Cette lettre que j'imaginais écrite avec toutes les larmes d'un corps, je la recevais à la mi - novembre. On m'y annonçait la mort d'Auguste, le père de Marie-Louise et d'Auguste. Je comptais aller me recueillir sur son corps, mais avant, Marie-Camille me prêta sa robe de deuil, noire, dont le chapeau comportait une petite voilette qui couvrait le visage pour dissimuler son chagrin, une mantille. Bien qu'elle me soit un peu serrée, le corset que j'enfilais m'aida a être plus a l'aise dedans. Jean - Charles m'y accompagna, avec André, qui venait de perdre son oncle. Les sanglots s'entendaient avant même que la porte soit ouverte. Dans une des chambres de cet appartement exigu, une femme et un homme, agenouillés près du lit, priaient sur ce corps si paisible, vêtu de son costume de mariage, j'en étais sûre. Malou serrait dans ses bras Auguste, éplorée par la mort de son père.

—'' C'est si difficile Louise...

—'' Je sais Marie... Je sais... De quoi est t-il décédé?

—'' D'une maladie infectieuse d'après le médecin. C'est que nous n'avions plus grand chose a manger... Il était fragile.

—'' N'auriez-vous pas pu m'écrire pour que je vous aide? Espèce de sotte!

Malou éclata en sanglots dans les bras de son frère, lui aussi déchiré. Je me relevais, très énervée.

—'' Vous l'auriez sauvé Marie ! Enfin !

Sur ces mots, je quittais l'appartement en claquant la porte derrière moi, mon fils à la main qui ne comprenait rien à la situation. Je me demandais bien comment ils feraient pour vivre, désormais sans le salaire de leur père.

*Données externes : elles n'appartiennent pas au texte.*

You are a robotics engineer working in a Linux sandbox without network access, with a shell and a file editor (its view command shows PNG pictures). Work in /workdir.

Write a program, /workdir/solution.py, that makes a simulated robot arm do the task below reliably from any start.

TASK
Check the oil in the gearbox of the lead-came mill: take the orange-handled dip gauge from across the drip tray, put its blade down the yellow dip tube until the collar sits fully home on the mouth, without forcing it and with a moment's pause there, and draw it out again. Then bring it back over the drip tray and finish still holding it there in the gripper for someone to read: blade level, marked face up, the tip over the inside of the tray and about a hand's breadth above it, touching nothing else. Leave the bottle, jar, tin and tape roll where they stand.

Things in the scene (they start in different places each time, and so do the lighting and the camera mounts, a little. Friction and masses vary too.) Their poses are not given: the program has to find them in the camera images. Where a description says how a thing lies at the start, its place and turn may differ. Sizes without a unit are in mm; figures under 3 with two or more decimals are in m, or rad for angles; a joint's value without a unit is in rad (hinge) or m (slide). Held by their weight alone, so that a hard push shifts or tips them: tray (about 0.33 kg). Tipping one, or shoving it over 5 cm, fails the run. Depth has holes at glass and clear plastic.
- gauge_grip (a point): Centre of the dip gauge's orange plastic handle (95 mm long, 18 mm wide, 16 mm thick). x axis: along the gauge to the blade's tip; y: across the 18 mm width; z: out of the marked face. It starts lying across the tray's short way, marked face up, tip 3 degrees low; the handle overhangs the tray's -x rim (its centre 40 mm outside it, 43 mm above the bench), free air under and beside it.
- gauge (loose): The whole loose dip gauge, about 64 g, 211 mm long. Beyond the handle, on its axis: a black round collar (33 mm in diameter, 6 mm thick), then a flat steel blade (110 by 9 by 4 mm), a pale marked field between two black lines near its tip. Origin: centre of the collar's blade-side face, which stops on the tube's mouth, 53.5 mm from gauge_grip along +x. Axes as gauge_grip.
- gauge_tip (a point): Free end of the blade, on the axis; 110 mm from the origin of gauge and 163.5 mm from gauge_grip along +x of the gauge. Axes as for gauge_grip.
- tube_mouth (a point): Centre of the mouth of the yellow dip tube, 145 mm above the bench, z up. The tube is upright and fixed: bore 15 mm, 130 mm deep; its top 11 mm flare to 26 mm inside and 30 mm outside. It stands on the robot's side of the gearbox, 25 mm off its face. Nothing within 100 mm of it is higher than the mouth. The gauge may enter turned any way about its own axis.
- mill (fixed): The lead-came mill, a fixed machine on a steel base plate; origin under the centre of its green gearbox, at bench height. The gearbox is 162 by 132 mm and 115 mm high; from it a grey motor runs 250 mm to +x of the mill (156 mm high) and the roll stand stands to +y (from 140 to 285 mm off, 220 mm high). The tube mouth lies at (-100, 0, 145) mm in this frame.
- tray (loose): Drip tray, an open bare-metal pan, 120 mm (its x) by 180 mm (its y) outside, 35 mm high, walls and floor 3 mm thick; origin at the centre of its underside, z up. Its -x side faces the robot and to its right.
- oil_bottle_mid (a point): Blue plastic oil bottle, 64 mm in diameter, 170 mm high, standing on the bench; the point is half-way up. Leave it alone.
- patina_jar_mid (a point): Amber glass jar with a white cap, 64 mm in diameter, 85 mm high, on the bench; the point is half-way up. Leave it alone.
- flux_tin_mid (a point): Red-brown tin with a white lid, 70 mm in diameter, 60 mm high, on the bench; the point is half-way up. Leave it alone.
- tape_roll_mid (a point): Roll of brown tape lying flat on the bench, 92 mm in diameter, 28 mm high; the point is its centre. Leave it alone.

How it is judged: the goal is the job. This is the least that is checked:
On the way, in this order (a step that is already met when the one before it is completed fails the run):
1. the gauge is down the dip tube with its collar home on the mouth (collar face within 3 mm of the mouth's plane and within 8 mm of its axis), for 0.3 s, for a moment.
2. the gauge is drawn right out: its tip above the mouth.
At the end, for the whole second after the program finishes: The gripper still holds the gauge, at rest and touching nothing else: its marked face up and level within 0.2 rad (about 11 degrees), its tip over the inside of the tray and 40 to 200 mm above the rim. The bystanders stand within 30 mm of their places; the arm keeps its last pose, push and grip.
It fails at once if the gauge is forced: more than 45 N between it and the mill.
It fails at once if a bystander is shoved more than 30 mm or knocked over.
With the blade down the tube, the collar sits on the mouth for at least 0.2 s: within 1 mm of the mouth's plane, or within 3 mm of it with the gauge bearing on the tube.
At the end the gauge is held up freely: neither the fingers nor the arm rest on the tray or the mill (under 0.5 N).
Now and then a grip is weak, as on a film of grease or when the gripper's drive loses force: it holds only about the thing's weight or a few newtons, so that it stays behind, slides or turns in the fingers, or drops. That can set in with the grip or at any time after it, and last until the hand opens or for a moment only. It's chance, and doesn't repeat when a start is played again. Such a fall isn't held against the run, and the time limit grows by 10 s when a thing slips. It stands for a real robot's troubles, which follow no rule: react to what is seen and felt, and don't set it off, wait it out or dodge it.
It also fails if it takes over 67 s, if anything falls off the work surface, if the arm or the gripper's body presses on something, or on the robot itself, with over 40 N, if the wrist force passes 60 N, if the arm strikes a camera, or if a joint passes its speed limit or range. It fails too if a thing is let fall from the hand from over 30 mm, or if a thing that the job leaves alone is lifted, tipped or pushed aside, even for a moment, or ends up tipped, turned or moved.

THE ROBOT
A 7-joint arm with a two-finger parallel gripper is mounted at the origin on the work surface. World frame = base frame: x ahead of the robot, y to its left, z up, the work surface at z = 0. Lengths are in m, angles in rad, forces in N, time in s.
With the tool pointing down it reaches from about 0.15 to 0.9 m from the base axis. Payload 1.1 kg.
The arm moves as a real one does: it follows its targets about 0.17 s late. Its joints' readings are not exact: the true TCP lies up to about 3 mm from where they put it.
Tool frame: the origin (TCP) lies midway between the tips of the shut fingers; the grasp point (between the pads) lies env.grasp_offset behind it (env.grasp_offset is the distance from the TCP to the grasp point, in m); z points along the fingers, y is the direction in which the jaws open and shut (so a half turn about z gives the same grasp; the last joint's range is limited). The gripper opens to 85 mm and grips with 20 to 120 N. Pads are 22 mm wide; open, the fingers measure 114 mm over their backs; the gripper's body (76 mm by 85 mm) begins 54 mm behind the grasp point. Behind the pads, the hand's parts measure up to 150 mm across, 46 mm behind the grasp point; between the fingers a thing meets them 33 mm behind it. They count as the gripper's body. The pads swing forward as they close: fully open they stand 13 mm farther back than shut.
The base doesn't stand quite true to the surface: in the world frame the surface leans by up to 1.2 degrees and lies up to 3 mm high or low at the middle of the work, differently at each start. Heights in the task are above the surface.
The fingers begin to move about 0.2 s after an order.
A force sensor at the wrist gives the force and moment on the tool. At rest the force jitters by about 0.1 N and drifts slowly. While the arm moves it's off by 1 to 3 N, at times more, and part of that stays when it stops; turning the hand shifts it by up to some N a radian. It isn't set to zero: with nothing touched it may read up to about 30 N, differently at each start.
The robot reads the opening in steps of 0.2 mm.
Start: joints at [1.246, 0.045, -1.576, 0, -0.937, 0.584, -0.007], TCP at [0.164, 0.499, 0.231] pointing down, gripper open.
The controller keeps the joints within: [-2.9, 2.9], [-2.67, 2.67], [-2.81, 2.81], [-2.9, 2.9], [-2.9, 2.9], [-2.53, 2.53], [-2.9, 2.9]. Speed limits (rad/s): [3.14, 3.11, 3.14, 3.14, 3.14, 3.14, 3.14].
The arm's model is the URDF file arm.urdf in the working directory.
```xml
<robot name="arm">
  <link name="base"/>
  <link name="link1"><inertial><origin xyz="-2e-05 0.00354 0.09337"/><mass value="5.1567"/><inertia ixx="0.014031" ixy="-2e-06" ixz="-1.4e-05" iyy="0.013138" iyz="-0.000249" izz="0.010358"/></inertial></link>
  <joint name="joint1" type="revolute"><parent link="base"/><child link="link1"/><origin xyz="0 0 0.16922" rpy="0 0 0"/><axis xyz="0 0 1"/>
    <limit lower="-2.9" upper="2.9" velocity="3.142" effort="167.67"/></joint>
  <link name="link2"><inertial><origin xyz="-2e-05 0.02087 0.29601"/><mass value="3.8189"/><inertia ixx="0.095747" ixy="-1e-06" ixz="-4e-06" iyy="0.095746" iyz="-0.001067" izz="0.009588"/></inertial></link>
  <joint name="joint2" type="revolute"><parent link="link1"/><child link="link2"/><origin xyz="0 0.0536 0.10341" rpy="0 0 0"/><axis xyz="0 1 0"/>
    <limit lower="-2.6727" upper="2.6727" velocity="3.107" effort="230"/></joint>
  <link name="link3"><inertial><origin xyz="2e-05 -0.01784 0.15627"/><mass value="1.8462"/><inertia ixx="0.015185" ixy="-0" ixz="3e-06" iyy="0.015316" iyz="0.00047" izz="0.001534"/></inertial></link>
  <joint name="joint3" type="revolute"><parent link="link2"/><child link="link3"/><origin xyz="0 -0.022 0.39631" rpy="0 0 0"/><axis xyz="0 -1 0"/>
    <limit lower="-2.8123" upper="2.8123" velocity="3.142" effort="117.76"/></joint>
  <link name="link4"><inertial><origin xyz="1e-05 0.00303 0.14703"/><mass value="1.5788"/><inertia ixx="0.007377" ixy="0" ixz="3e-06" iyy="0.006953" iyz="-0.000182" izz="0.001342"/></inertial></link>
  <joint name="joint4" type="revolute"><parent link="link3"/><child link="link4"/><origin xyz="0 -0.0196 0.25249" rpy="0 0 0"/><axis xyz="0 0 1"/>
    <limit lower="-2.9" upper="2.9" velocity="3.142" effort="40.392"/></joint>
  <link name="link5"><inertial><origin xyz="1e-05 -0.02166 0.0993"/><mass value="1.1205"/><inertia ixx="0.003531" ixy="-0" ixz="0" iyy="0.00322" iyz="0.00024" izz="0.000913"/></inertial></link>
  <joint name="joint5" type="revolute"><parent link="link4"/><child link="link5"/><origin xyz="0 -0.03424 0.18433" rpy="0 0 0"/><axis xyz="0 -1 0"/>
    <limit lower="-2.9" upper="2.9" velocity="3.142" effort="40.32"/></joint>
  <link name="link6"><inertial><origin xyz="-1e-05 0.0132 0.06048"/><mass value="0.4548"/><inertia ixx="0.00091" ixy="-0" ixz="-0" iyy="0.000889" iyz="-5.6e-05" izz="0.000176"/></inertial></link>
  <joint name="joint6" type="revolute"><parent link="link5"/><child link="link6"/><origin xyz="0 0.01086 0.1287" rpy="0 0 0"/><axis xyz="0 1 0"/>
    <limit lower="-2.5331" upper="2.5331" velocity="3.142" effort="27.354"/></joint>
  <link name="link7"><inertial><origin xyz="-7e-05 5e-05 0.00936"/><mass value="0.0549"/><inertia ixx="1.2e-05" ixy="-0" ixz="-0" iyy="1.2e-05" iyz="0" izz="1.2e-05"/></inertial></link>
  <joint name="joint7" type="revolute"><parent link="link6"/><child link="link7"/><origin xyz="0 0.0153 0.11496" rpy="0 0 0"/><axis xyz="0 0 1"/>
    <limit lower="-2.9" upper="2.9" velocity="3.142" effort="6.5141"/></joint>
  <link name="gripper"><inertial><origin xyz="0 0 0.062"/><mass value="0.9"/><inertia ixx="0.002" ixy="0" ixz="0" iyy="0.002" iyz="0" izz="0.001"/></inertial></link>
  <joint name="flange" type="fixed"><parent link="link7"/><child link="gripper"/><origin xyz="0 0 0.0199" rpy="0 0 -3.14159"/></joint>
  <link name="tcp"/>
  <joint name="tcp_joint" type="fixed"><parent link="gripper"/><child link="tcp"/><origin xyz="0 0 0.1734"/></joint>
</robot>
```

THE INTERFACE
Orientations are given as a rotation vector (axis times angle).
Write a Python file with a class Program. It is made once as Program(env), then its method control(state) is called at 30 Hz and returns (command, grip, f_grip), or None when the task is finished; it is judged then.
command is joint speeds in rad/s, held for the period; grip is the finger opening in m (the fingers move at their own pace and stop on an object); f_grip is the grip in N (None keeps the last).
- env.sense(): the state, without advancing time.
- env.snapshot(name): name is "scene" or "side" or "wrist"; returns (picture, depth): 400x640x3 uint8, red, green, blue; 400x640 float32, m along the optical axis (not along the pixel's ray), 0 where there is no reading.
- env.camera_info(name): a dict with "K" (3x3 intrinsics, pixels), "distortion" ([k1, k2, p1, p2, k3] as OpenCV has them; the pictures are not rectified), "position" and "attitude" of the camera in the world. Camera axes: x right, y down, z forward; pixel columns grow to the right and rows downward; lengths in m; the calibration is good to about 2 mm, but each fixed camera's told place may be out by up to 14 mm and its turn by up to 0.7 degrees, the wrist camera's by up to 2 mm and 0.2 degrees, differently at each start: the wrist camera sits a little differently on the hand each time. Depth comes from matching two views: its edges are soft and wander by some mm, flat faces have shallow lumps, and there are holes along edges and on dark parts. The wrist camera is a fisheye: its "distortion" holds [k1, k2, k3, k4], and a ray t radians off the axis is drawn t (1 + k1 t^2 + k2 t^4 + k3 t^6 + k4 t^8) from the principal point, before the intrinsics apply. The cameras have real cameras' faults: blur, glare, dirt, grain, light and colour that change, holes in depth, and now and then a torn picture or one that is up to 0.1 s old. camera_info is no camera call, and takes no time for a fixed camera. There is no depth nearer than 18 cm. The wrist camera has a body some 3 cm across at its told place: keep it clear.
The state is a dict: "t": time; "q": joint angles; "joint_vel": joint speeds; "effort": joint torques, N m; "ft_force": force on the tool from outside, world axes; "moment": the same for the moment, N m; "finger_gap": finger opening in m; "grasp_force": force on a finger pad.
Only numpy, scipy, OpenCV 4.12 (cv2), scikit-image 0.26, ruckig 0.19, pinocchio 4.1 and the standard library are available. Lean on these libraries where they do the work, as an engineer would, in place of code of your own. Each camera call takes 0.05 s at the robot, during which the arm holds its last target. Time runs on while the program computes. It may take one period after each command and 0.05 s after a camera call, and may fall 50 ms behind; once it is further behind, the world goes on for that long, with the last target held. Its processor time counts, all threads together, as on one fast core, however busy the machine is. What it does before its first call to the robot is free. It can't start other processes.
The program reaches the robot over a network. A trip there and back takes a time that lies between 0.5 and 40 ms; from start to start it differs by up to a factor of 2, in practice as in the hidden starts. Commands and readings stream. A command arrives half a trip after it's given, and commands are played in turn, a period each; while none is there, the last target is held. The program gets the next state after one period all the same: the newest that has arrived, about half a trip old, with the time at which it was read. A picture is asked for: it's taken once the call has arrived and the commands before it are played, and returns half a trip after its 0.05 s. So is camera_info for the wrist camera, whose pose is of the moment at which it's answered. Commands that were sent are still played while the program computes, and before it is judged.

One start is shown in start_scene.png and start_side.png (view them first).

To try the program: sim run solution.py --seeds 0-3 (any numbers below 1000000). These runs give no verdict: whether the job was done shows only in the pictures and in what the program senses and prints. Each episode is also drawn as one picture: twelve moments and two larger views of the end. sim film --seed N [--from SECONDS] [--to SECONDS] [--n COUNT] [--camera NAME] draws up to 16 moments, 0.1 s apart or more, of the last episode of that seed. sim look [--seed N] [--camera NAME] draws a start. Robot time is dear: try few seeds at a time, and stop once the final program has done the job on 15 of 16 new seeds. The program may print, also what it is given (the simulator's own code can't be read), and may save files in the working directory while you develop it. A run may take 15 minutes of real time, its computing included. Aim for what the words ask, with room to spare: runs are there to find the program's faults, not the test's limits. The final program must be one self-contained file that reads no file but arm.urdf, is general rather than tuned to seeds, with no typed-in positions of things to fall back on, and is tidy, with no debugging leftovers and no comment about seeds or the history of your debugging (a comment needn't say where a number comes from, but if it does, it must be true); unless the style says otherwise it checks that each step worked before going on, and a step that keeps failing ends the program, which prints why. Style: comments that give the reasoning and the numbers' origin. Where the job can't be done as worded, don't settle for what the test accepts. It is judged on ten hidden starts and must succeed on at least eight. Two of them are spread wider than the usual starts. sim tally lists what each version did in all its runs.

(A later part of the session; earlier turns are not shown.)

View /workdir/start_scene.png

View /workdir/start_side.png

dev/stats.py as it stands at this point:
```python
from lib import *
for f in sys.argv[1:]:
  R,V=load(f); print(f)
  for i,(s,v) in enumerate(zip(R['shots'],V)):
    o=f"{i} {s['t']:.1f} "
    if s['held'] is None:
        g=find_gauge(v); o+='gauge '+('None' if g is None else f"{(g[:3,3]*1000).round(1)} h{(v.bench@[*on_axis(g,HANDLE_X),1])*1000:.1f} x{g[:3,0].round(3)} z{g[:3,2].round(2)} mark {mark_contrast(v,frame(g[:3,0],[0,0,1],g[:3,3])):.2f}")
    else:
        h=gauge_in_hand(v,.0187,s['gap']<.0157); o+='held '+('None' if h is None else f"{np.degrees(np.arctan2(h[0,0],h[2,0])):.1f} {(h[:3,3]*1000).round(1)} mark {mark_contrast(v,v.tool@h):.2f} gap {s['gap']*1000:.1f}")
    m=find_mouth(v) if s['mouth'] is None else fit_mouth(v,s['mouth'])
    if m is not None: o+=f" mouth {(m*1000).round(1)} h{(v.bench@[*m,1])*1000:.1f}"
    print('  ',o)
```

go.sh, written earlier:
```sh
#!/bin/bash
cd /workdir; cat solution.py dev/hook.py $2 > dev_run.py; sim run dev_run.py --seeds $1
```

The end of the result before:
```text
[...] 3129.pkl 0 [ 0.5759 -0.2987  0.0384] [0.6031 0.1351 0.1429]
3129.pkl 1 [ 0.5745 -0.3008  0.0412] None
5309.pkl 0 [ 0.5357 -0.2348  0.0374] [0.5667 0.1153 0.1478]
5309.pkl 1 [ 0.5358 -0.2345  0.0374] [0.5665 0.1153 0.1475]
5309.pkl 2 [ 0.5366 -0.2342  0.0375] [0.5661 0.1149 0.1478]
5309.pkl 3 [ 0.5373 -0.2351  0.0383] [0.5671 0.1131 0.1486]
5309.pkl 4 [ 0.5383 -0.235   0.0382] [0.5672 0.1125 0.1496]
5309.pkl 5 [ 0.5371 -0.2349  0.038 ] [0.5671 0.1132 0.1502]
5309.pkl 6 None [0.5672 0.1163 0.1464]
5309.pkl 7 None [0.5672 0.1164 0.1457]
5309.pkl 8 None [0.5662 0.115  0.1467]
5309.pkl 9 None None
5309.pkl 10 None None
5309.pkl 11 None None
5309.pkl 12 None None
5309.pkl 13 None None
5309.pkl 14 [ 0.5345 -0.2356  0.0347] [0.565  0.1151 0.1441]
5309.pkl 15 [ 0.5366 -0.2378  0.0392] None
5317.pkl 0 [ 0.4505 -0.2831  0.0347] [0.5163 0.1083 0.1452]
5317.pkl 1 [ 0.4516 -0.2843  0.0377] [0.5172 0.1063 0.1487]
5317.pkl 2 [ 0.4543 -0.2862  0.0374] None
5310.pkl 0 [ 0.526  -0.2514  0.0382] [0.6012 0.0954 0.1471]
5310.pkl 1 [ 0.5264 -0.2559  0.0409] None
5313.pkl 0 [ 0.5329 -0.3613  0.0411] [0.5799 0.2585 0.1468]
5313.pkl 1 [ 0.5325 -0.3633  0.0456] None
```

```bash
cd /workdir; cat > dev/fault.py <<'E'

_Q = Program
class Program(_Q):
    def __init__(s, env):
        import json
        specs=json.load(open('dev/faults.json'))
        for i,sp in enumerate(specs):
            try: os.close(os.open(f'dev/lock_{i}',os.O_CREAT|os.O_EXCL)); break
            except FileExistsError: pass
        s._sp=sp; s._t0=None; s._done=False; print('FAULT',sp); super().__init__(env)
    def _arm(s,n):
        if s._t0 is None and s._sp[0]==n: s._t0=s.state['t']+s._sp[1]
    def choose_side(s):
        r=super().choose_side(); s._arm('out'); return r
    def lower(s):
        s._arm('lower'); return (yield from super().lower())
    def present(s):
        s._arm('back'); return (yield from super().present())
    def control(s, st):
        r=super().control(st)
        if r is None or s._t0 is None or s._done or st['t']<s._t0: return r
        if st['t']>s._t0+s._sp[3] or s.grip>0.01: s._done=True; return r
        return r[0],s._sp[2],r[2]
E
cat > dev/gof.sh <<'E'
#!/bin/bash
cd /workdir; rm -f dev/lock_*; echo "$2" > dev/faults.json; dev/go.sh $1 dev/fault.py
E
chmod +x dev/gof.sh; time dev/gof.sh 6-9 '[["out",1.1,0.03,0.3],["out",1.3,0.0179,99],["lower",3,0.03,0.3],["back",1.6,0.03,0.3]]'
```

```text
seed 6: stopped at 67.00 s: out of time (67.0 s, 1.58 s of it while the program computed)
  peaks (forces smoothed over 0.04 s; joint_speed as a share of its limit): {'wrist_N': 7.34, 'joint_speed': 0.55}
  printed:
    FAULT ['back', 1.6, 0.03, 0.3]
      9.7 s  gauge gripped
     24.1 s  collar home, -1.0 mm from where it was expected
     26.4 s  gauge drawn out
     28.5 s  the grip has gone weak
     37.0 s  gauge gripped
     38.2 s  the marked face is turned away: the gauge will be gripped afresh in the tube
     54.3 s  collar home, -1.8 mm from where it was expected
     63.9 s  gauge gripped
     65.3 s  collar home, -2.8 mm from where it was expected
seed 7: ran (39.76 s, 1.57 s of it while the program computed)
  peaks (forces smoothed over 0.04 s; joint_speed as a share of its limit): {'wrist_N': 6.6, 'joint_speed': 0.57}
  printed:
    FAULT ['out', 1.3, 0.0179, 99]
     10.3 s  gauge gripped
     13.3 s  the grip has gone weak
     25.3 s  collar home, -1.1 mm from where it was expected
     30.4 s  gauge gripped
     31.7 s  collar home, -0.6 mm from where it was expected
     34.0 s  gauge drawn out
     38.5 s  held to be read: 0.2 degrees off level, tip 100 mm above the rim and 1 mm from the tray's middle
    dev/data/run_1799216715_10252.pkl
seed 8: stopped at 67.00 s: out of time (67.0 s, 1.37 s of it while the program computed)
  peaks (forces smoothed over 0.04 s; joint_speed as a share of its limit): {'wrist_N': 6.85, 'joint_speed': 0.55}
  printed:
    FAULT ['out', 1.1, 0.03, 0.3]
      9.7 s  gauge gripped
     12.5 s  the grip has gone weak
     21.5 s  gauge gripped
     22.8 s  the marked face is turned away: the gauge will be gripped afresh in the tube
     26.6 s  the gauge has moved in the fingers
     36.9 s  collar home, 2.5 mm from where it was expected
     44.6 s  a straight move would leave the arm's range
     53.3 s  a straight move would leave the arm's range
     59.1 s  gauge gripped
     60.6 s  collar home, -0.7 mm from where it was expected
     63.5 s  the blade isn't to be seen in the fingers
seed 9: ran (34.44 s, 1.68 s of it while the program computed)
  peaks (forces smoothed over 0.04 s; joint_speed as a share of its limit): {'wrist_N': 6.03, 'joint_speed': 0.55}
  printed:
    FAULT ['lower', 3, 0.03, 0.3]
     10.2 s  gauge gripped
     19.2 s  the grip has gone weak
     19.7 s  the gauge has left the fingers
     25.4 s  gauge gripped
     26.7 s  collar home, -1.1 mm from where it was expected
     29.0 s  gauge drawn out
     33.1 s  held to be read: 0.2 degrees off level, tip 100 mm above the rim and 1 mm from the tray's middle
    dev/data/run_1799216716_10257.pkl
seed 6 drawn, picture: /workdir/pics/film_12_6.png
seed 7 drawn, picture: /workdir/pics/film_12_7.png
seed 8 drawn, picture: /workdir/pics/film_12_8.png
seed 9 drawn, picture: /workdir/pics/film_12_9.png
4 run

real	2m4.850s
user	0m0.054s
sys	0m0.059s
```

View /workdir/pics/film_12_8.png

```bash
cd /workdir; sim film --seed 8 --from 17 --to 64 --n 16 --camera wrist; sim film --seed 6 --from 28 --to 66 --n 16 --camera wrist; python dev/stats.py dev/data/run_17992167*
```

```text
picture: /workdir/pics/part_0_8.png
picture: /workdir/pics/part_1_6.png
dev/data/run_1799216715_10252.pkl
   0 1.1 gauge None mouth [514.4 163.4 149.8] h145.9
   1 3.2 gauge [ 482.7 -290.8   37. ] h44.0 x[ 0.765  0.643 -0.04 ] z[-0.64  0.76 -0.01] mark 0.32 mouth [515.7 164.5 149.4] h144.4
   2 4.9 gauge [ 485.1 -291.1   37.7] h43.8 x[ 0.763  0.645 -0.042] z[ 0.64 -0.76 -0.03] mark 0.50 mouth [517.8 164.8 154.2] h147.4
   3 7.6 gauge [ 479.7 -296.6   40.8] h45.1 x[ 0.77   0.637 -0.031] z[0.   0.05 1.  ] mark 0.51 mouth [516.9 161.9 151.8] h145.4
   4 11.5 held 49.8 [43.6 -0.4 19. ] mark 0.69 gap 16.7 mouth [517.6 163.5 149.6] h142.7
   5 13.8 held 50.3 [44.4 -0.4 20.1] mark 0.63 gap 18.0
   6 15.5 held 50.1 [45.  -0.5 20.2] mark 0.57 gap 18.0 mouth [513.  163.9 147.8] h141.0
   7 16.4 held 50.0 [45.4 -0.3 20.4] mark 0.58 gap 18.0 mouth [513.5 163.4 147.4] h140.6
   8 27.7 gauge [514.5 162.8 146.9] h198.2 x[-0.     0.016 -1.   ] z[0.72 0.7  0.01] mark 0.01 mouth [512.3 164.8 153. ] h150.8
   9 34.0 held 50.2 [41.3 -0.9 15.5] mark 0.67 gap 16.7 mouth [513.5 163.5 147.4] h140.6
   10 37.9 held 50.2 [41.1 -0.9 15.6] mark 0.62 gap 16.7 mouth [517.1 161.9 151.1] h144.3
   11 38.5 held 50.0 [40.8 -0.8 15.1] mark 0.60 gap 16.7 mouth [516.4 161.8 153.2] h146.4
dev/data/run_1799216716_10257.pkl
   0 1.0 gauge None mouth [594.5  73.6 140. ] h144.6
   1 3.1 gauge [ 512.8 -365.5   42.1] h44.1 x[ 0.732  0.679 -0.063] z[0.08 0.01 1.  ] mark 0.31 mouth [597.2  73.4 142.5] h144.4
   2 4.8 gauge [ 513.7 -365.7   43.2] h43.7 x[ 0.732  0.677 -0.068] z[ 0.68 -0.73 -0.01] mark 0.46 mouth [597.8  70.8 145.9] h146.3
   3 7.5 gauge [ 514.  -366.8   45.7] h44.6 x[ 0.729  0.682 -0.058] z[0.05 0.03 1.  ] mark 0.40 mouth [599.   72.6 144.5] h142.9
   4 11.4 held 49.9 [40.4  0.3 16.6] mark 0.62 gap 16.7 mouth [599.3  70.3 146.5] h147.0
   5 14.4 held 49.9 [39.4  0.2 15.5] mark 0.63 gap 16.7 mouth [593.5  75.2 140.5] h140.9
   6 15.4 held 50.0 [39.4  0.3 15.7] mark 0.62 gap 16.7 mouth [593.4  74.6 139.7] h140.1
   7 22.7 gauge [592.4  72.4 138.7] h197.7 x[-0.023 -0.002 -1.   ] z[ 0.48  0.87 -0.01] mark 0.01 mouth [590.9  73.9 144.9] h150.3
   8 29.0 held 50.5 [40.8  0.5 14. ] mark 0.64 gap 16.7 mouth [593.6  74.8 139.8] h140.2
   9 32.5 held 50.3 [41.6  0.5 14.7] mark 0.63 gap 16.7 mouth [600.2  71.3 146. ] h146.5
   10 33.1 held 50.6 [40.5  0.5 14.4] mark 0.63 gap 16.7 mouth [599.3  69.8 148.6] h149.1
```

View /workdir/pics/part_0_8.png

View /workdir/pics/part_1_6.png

Le matin du six décembre, tout était préparé pour accueillir Gustavine et Étienne, qui passeraient la journée et peut-être le lendemain avec nous, pour fêter la Saint-Nicolas. Marie-Camille était impatiente de revoir sa belle-fille et son fils, qu'elle n'avait pas vu depuis près de trois mois. Elle guettait l'heure et lorsque le moment du dîner fut arrivé, elle continua de se poser mille questions à la seconde, finissant même par se demander si ils viendraient.